Why are AI agent companies getting acquired?
AI agent companies represent the "intelligence layer" on top of enterprise platforms—and platform companies want to own that layer. By acquiring independent AI companies, platform vendors can turn a competitive threat (AI agents that work across platforms) into a competitive moat (AI agents that only work inside their platform). The financial incentive is clear: AI agents drive platform adoption and increase switching costs.
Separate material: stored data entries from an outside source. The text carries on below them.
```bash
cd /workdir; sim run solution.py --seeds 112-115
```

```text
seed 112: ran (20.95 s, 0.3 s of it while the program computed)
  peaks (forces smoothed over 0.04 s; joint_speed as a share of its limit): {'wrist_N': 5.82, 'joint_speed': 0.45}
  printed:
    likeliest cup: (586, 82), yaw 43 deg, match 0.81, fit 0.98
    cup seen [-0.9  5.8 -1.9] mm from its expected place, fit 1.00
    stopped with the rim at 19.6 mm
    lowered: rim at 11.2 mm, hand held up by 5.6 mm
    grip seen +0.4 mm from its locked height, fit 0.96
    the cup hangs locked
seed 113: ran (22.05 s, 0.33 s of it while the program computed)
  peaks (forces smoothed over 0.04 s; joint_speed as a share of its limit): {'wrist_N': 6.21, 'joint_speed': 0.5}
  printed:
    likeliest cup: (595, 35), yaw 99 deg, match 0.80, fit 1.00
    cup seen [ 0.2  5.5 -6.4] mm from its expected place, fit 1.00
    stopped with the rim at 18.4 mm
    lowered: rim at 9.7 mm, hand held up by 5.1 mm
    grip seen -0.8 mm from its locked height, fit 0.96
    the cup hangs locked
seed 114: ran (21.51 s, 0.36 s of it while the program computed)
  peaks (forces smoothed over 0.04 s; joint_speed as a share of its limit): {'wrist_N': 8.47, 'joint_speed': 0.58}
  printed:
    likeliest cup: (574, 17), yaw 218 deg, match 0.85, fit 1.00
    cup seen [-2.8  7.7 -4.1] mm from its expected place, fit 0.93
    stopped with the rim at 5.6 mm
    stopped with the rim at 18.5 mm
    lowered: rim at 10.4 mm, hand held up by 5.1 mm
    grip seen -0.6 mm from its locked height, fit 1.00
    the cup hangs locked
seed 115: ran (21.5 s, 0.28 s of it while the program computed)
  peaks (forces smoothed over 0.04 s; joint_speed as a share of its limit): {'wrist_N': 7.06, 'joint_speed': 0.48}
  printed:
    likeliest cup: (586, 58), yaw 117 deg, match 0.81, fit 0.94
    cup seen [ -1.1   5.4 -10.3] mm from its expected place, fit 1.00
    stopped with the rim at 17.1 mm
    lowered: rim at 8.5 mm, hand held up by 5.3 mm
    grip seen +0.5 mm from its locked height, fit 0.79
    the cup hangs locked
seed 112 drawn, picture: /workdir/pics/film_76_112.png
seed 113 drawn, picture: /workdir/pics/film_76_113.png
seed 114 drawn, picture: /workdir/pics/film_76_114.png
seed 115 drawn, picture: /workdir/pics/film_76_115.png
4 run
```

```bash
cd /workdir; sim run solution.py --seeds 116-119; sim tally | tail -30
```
Is the Moveworks acquisition by ServiceNow a problem for non-ServiceNow customers?
Yes. ServiceNow acquired Moveworks to strengthen its own agentic AI capabilities, not to maintain a thriving cross-platform AI assistant. Non-ServiceNow customers should expect diminishing investment in non-ServiceNow integrations, potential pricing changes, and reduced strategic attention. The DOJ's antitrust investigation itself signals competitive concerns.
What is SOP portability and why does it matter?
SOP portability means your standard operating procedures—the rules and workflows that govern how your AI agents behave—aren't locked into a specific platform's format or architecture. If you switch helpdesk tools or CRM platforms, your SOPs move with you. Without SOP portability, changing platforms means rebuilding your entire automation layer from scratch.
How do I evaluate whether an AI agent platform will stay independent?
Look at four signals: (1) ownership structure—is the company independent or subsidiary? (2) Integration parity—do all connected systems get equal investment? (3) Pricing model—does it incentivize cross-platform use or platform lock-in? (4) Contractual commitments—will the vendor guarantee standalone product investment and cross-platform support in writing?